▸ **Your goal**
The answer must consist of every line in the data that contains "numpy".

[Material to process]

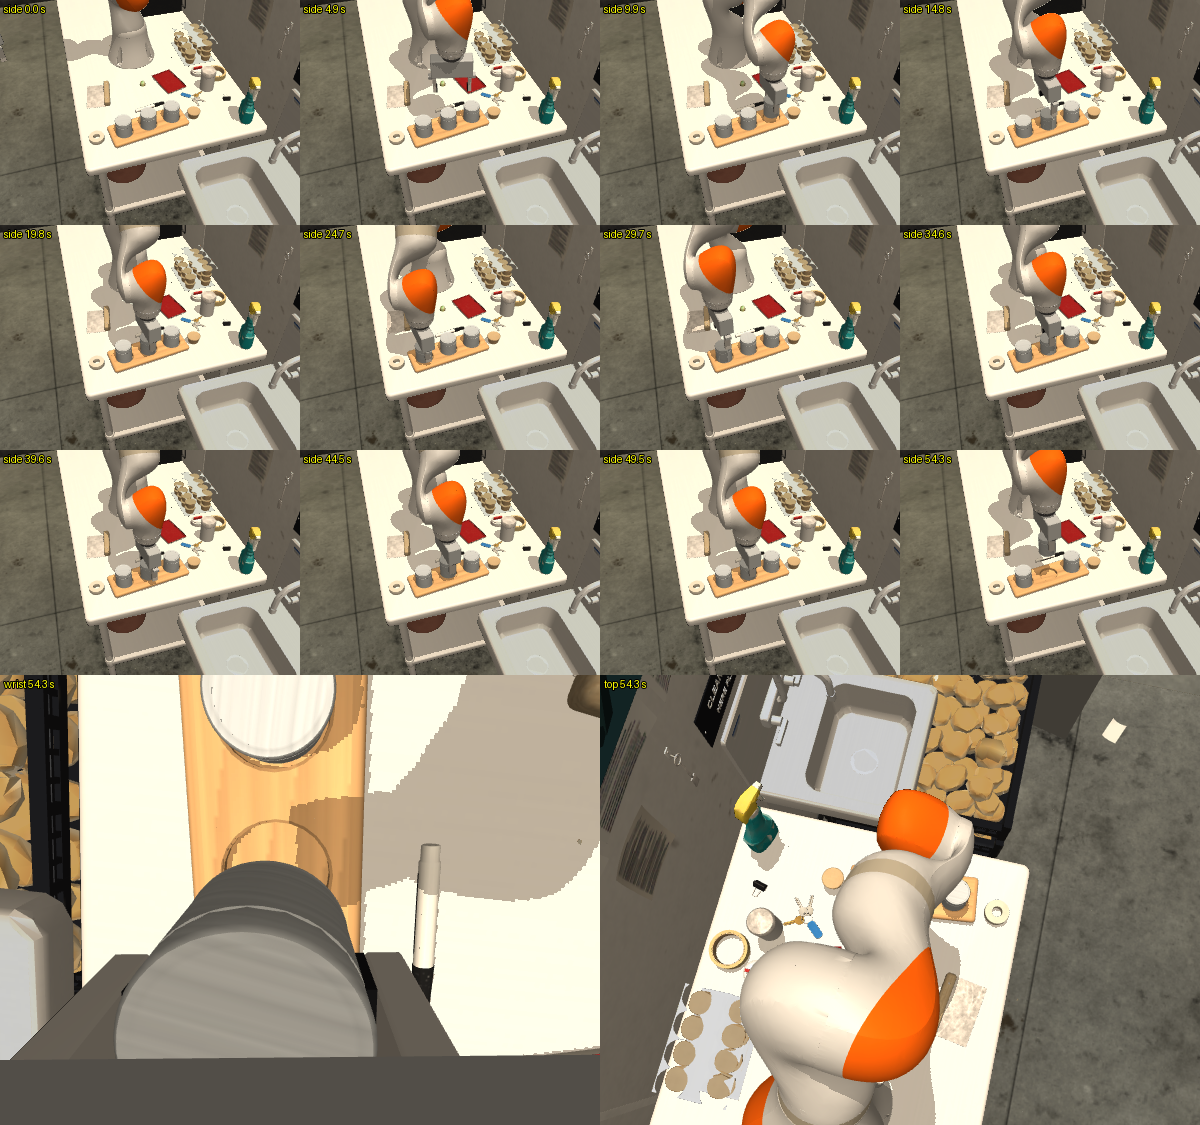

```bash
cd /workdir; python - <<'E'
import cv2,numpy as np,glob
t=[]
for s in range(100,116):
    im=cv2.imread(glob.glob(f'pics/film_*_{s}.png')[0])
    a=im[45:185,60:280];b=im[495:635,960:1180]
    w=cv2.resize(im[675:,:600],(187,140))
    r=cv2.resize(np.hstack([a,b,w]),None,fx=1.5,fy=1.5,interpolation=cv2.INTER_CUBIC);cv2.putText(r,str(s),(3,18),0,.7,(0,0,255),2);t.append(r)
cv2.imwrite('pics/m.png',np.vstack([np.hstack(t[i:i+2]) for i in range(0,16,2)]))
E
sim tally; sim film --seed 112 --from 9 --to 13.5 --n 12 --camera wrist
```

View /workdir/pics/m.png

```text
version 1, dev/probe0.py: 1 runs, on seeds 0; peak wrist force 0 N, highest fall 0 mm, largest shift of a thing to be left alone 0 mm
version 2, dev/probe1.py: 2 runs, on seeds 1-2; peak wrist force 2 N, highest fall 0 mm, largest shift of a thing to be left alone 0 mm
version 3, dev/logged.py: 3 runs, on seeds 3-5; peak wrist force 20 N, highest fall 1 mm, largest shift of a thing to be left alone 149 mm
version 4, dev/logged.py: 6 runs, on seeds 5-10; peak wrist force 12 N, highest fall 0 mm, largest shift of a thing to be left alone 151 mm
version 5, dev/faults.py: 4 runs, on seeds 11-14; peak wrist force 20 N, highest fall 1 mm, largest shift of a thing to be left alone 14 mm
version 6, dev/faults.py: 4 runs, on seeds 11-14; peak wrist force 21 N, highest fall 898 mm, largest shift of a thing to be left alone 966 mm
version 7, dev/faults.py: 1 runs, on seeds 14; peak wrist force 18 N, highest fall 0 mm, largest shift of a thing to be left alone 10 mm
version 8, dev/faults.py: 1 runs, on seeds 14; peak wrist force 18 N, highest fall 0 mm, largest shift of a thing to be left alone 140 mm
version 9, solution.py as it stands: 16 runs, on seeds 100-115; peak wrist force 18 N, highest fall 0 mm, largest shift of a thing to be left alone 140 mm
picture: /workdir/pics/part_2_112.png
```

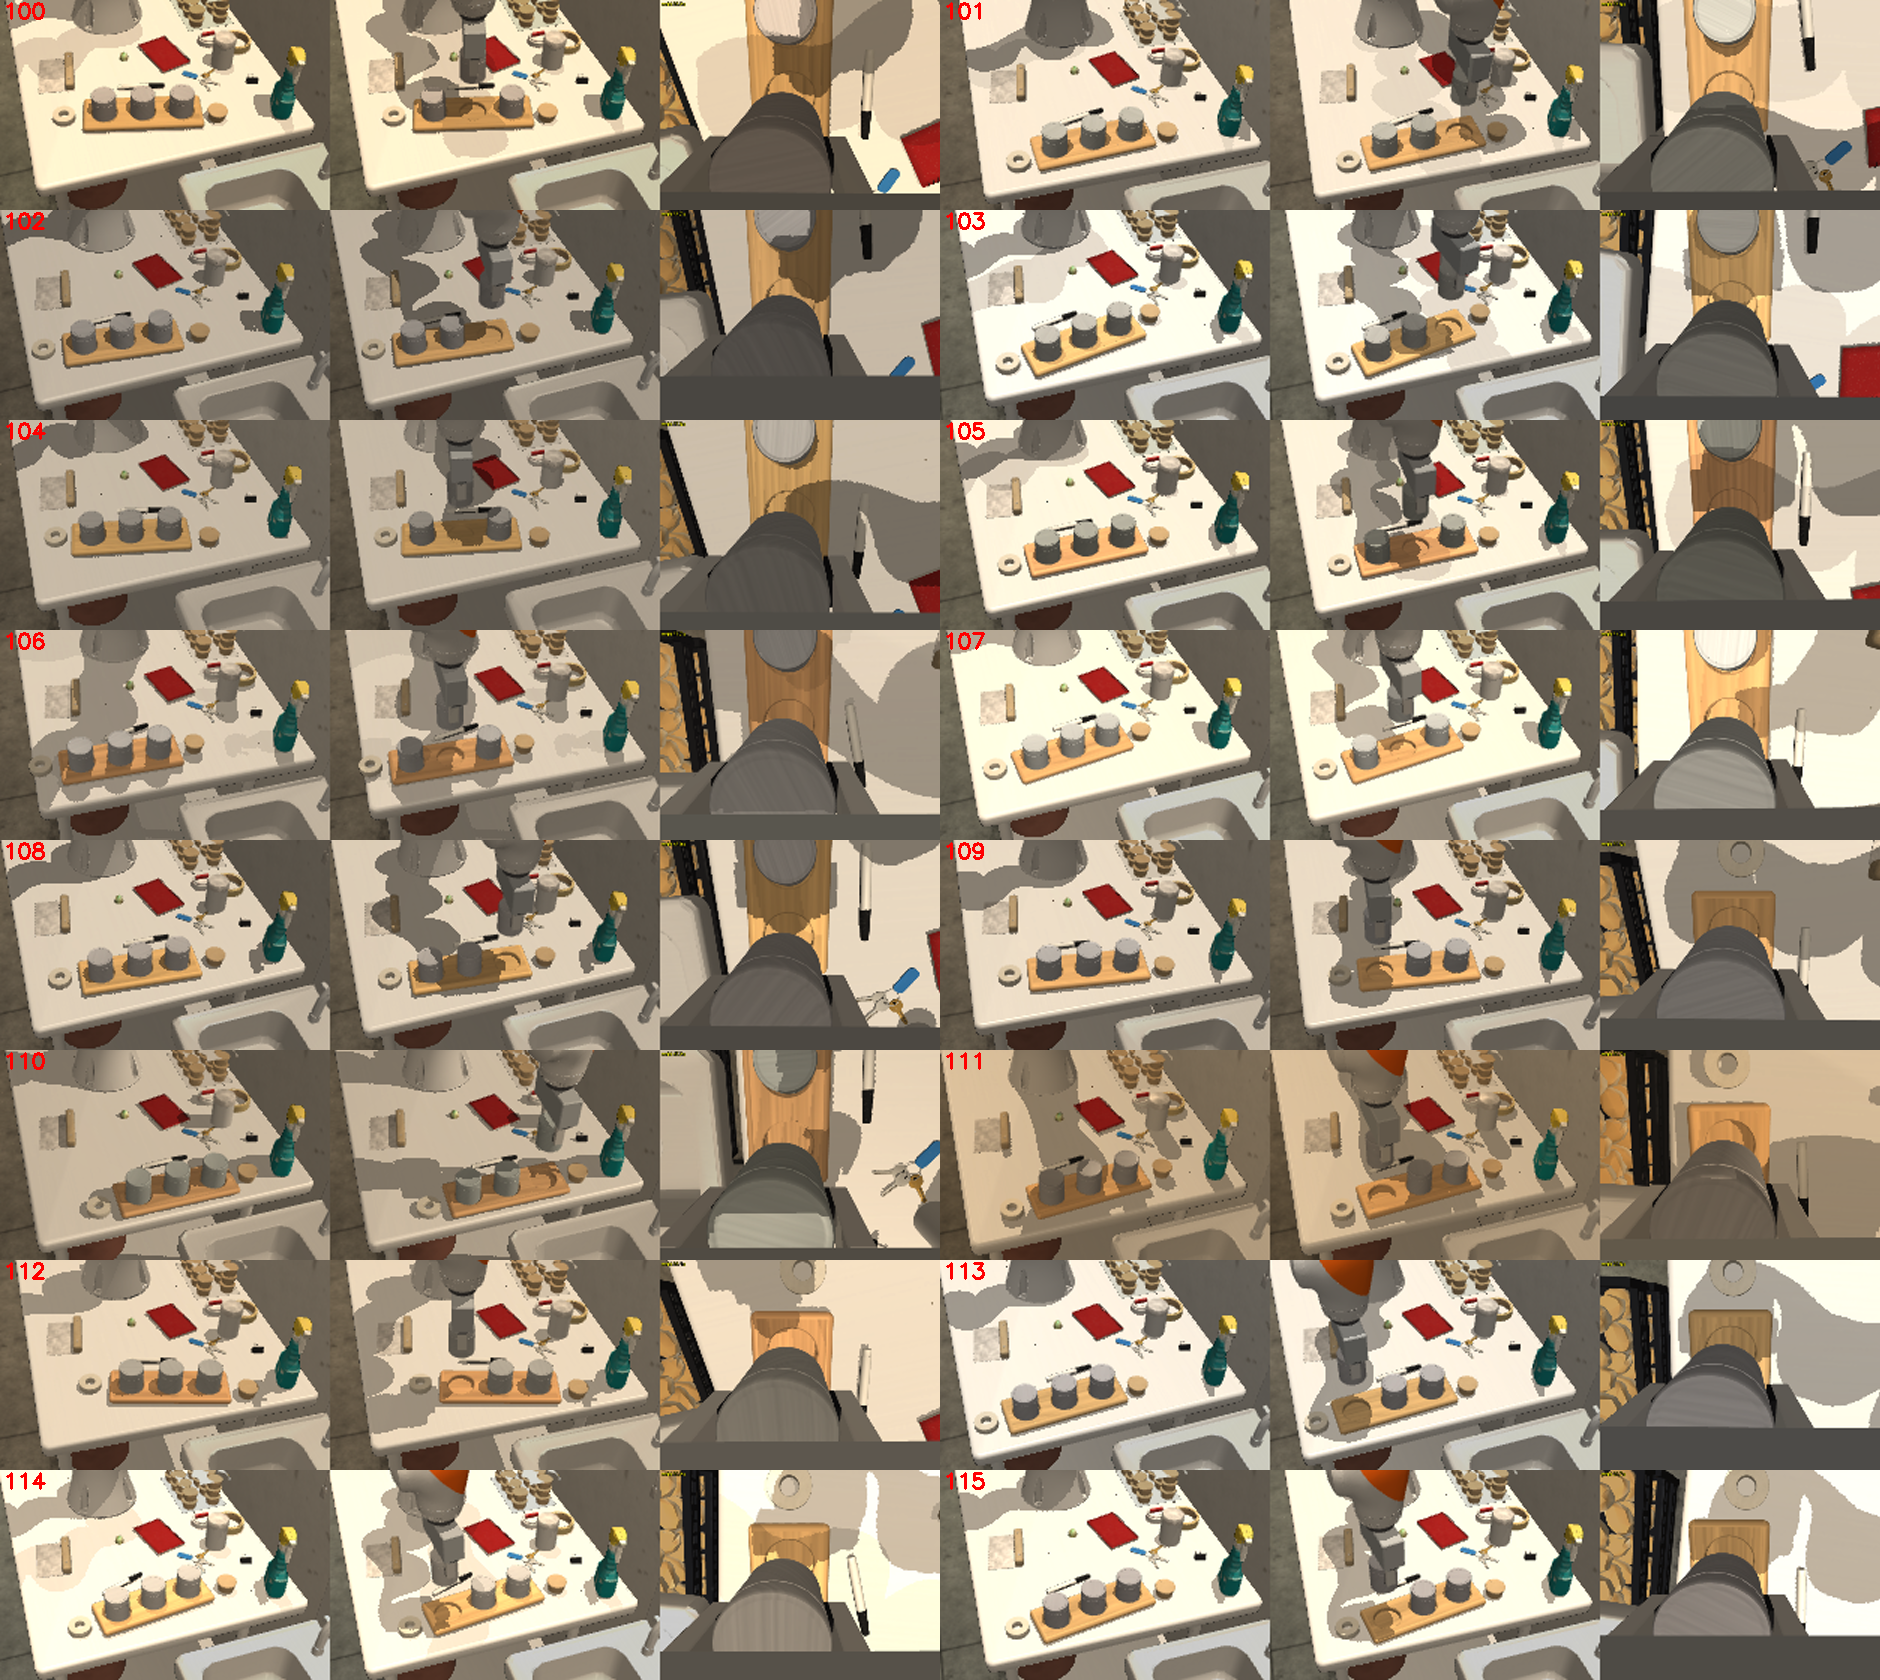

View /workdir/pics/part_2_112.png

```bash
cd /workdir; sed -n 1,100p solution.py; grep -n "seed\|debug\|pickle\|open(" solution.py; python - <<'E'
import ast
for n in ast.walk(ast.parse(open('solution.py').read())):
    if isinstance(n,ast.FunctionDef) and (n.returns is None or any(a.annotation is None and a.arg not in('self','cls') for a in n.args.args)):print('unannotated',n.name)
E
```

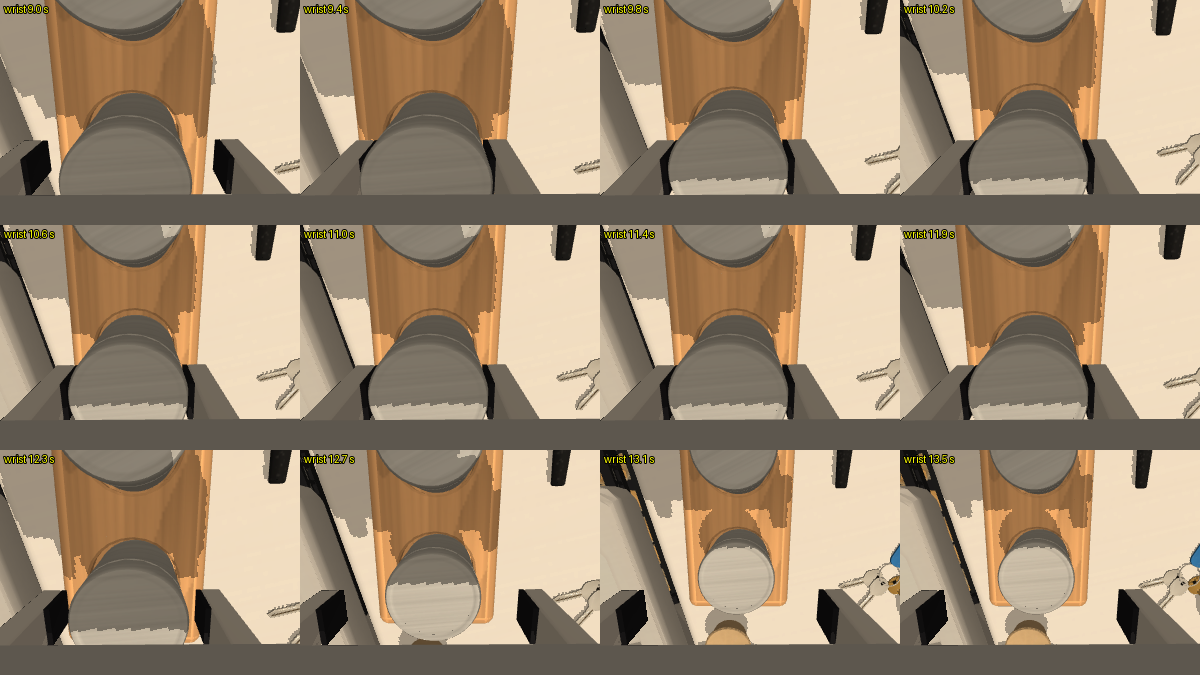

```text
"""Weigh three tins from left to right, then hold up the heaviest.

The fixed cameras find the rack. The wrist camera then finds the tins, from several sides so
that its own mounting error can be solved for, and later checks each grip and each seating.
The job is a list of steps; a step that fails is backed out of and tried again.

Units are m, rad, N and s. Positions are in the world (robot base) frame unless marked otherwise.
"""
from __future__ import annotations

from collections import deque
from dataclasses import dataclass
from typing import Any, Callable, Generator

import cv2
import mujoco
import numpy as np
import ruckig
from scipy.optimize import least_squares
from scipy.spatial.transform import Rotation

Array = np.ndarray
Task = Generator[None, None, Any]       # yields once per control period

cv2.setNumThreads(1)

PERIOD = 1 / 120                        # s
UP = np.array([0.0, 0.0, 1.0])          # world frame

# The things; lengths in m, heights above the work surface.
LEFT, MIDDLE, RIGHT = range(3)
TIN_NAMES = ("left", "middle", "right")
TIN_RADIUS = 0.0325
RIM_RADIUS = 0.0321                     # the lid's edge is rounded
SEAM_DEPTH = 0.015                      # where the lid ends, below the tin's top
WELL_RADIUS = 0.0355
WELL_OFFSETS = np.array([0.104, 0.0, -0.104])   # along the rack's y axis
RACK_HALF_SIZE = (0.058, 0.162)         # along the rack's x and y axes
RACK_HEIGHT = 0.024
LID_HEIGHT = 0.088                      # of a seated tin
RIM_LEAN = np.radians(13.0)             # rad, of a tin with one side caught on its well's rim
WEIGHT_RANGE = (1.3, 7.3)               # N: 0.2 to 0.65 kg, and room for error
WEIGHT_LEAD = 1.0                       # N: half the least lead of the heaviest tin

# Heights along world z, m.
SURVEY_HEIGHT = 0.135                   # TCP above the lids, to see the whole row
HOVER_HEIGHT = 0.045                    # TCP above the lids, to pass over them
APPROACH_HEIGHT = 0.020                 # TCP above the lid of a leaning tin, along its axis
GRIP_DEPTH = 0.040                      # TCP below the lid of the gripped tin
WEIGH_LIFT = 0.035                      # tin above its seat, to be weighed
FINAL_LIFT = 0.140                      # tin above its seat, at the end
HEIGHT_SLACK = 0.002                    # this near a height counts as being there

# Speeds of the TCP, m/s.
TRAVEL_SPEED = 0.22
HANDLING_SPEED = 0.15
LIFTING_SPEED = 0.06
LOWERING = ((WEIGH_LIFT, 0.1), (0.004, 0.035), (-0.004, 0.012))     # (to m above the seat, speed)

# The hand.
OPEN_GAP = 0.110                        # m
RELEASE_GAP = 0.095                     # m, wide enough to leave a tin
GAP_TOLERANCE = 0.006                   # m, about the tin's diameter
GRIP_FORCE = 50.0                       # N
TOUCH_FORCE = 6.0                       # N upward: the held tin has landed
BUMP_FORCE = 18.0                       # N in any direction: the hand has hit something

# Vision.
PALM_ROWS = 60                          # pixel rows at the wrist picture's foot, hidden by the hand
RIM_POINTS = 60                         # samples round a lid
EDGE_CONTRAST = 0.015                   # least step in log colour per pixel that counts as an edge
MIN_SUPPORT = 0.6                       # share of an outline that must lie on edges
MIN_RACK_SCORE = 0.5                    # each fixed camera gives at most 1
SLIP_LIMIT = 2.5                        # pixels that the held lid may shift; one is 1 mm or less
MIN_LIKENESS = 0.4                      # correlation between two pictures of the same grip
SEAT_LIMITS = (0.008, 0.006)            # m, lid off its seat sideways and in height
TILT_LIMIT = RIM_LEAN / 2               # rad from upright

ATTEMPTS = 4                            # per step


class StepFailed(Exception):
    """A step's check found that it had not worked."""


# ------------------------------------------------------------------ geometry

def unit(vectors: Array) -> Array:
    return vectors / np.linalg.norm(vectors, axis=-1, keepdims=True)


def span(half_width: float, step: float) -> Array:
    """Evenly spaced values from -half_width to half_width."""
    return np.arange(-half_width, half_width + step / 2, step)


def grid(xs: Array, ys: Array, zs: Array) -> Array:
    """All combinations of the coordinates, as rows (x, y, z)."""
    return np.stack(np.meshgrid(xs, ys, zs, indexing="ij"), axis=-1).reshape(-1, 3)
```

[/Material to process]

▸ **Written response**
import cv2,numpy as np,glob
import numpy as np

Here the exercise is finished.